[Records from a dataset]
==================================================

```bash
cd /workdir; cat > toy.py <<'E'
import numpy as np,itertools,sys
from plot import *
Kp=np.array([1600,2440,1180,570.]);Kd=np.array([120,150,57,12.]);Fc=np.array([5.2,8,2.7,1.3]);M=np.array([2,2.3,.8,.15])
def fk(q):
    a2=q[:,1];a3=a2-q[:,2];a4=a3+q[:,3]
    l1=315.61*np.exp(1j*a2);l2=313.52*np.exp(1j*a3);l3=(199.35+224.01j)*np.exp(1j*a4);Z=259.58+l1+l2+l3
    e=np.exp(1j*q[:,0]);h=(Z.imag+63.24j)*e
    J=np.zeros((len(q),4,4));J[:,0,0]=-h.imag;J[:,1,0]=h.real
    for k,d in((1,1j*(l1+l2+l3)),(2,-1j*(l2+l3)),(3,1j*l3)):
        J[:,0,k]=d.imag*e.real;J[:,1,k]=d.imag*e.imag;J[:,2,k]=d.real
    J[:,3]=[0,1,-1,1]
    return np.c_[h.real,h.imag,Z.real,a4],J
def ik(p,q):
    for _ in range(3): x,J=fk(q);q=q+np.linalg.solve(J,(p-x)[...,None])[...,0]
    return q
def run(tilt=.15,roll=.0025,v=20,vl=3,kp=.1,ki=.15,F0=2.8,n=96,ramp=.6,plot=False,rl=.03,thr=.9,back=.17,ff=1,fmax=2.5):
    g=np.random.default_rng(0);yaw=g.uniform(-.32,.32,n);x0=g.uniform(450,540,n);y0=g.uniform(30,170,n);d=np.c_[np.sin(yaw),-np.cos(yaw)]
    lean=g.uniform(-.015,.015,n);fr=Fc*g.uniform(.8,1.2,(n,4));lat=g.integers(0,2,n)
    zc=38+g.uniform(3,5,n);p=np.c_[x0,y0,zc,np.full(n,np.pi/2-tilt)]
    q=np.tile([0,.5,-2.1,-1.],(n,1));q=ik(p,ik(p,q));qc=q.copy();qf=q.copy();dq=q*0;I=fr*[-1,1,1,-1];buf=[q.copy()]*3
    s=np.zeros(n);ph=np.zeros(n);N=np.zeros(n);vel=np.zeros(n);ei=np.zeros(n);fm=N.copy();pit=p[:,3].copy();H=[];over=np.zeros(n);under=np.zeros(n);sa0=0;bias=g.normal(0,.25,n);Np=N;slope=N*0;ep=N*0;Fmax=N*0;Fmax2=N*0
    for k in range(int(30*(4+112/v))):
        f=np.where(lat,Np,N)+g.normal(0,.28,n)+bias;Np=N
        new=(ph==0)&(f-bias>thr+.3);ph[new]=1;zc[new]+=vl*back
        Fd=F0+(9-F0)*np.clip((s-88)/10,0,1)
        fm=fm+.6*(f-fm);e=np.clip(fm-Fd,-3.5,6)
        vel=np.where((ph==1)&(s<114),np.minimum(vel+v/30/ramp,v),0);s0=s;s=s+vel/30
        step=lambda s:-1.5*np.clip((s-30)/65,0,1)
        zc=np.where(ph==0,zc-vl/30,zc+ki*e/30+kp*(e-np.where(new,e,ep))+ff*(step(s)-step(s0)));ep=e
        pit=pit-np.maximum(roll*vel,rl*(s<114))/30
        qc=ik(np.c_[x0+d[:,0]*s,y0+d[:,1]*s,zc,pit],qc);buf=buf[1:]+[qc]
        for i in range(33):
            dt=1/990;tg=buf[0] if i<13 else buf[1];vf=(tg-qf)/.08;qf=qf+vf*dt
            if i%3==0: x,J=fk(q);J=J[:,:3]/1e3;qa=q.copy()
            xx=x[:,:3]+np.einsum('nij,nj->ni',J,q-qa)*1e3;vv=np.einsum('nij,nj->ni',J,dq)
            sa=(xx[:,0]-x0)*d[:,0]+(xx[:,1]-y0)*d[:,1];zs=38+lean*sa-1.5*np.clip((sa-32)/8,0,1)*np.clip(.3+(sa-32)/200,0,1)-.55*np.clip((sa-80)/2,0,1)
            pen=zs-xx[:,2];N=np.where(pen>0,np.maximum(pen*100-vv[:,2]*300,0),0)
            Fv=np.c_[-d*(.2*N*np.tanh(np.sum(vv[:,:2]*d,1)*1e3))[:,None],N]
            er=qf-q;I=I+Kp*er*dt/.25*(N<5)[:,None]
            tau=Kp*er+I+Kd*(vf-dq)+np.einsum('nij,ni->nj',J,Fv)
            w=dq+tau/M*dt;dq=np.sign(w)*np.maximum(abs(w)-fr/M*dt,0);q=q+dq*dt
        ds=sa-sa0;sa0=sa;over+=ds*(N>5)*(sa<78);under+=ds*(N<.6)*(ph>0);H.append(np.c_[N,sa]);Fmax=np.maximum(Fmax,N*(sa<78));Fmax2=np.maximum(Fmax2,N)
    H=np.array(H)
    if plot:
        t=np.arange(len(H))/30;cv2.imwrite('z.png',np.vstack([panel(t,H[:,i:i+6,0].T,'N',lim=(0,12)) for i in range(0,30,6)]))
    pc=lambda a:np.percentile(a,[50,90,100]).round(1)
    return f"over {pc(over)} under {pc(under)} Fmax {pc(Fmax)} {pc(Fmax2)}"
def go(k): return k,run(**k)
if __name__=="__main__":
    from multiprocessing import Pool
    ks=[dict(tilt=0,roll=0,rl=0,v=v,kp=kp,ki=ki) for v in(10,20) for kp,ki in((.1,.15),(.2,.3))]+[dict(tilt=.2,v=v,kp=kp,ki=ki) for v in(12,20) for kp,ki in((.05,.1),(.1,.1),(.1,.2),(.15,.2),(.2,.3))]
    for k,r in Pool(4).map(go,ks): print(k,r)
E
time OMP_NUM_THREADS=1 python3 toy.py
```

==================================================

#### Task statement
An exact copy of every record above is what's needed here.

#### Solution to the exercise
```bash
cd /workdir; cat > toy.py <<'E'
import numpy as np,itertools,sys
from plot import *
Kp=np.array([1600,2440,1180,570.]);Kd=np.array([120,150,57,12.]);Fc=np.array([5.2,8,2.7,1.3]);M=np.array([2,2.3,.8,.15])
def fk(q):
    a2=q[:,1];a3=a2-q[:,2];a4=a3+q[:,3]
    l1=315.61*np.exp(1j*a2);l2=313.52*np.exp(1j*a3);l3=(199.35+224.01j)*np.exp(1j*a4);Z=259.58+l1+l2+l3
    e=np.exp(1j*q[:,0]);h=(Z.imag+63.24j)*e
    J=np.zeros((len(q),4,4));J[:,0,0]=-h.imag;J[:,1,0]=h.real
    for k,d in((1,1j*(l1+l2+l3)),(2,-1j*(l2+l3)),(3,1j*l3)):
        J[:,0,k]=d.imag*e.real;J[:,1,k]=d.imag*e.imag;J[:,2,k]=d.real
    J[:,3]=[0,1,-1,1]
    return np.c_[h.real,h.imag,Z.real,a4],J
def ik(p,q):
    for _ in range(3): x,J=fk(q);q=q+np.linalg.solve(J,(p-x)[...,None])[...,0]
    return q
def run(tilt=.15,roll=.0025,v=20,vl=3,kp=.1,ki=.15,F0=2.8,n=96,ramp=.6,plot=False,rl=.03,thr=.9,back=.17,ff=1,fmax=2.5):
    g=np.random.default_rng(0);yaw=g.uniform(-.32,.32,n);x0=g.uniform(450,540,n);y0=g.uniform(30,170,n);d=np.c_[np.sin(yaw),-np.cos(yaw)]
    lean=g.uniform(-.015,.015,n);fr=Fc*g.uniform(.8,1.2,(n,4));lat=g.integers(0,2,n)
    zc=38+g.uniform(3,5,n);p=np.c_[x0,y0,zc,np.full(n,np.pi/2-tilt)]
    q=np.tile([0,.5,-2.1,-1.],(n,1));q=ik(p,ik(p,q));qc=q.copy();qf=q.copy();dq=q*0;I=fr*[-1,1,1,-1];buf=[q.copy()]*3
    s=np.zeros(n);ph=np.zeros(n);N=np.zeros(n);vel=np.zeros(n);ei=np.zeros(n);fm=N.copy();pit=p[:,3].copy();H=[];over=np.zeros(n);under=np.zeros(n);sa0=0;bias=g.normal(0,.25,n);Np=N;slope=N*0;ep=N*0;Fmax=N*0;Fmax2=N*0
    for k in range(int(30*(4+112/v))):
        f=np.where(lat,Np,N)+g.normal(0,.28,n)+bias;Np=N
        new=(ph==0)&(f-bias>thr+.3);ph[new]=1;zc[new]+=vl*back
        Fd=F0+(9-F0)*np.clip((s-88)/10,0,1)
        fm=fm+.6*(f-fm);e=np.clip(fm-Fd,-3.5,6)
        vel=np.where((ph==1)&(s<114),np.minimum(vel+v/30/ramp,v),0);s0=s;s=s+vel/30
        step=lambda s:-1.5*np.clip((s-30)/65,0,1)
        zc=np.where(ph==0,zc-vl/30,zc+ki*e/30+kp*(e-np.where(new,e,ep))+ff*(step(s)-step(s0)));ep=e
        pit=pit-np.maximum(roll*vel,rl*(s<114))/30
        qc=ik(np.c_[x0+d[:,0]*s,y0+d[:,1]*s,zc,pit],qc);buf=buf[1:]+[qc]
        for i in range(33):
            dt=1/990;tg=buf[0] if i<13 else buf[1];vf=(tg-qf)/.08;qf=qf+vf*dt
            if i%3==0: x,J=fk(q);J=J[:,:3]/1e3;qa=q.copy()
            xx=x[:,:3]+np.einsum('nij,nj->ni',J,q-qa)*1e3;vv=np.einsum('nij,nj->ni',J,dq)
            sa=(xx[:,0]-x0)*d[:,0]+(xx[:,1]-y0)*d[:,1];zs=38+lean*sa-1.5*np.clip((sa-32)/8,0,1)*np.clip(.3+(sa-32)/200,0,1)-.55*np.clip((sa-80)/2,0,1)
            pen=zs-xx[:,2];N=np.where(pen>0,np.maximum(pen*100-vv[:,2]*300,0),0)
            Fv=np.c_[-d*(.2*N*np.tanh(np.sum(vv[:,:2]*d,1)*1e3))[:,None],N]
            er=qf-q;I=I+Kp*er*dt/.25*(N<5)[:,None]
            tau=Kp*er+I+Kd*(vf-dq)+np.einsum('nij,ni->nj',J,Fv)
            w=dq+tau/M*dt;dq=np.sign(w)*np.maximum(abs(w)-fr/M*dt,0);q=q+dq*dt
        ds=sa-sa0;sa0=sa;over+=ds*(N>5)*(sa<78);under+=ds*(N<.6)*(ph>0);H.append(np.c_[N,sa]);Fmax=np.maximum(Fmax,N*(sa<78));Fmax2=np.maximum(Fmax2,N)
    H=np.array(H)
    if plot:
        t=np.arange(len(H))/30;cv2.imwrite('z.png',np.vstack([panel(t,H[:,i:i+6,0].T,'N',lim=(0,12)) for i in range(0,30,6)]))
    pc=lambda a:np.percentile(a,[50,90,100]).round(1)
    return f"over {pc(over)} under {pc(under)} Fmax {pc(Fmax)} {pc(Fmax2)}"
def go(k): return k,run(**k)
if __name__=="__main__":
    from multiprocessing import Pool
    ks=[dict(tilt=0,roll=0,rl=0,v=v,kp=kp,ki=ki) for v in(10,20) for kp,ki in((.1,.15),(.2,.3))]+[dict(tilt=.2,v=v,kp=kp,ki=ki) for v in(12,20) for kp,ki in((.05,.1),(.1,.1),(.1,.2),(.15,.2),(.2,.3))]
    for k,r in Pool(4).map(go,ks): print(k,r)
E
time OMP_NUM_THREADS=1 python3 toy.py
```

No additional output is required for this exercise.